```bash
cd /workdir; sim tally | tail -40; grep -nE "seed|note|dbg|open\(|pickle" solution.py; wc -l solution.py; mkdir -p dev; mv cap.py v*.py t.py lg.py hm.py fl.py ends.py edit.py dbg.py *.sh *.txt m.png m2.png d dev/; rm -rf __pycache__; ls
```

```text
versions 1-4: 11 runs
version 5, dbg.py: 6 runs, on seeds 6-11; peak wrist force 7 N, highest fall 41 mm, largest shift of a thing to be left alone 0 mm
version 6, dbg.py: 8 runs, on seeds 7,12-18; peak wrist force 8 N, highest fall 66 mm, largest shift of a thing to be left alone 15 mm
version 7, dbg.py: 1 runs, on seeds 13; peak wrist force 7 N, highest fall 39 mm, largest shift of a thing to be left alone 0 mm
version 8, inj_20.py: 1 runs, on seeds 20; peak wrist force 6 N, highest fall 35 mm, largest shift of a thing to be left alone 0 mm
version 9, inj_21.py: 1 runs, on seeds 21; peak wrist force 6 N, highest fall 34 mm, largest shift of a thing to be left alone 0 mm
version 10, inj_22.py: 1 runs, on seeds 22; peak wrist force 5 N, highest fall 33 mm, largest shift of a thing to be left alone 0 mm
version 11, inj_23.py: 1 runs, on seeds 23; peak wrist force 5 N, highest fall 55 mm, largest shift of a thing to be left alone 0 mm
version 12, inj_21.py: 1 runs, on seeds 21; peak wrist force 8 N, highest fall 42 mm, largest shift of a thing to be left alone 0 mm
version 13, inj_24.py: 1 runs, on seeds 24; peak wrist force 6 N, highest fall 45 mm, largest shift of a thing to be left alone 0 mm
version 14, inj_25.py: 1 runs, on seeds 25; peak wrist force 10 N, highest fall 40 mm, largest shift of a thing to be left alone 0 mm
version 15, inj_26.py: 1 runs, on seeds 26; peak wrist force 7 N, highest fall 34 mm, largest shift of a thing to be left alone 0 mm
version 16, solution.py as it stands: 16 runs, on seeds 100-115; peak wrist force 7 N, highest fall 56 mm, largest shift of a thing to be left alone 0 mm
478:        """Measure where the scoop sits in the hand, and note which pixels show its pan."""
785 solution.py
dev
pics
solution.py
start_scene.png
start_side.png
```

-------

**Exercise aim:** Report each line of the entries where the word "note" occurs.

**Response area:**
cd /workdir; sim tally | tail -40; grep -nE "seed|note|dbg|open\(|pickle" solution.py; wc -l solution.py; mkdir -p dev; mv cap.py v*.py t.py lg.py hm.py fl.py ends.py edit.py dbg.py *.sh *.txt m.png m2.png d dev/; rm -rf __pycache__; ls
478:        """Measure where the scoop sits in the hand, and note which pixels show its pan."""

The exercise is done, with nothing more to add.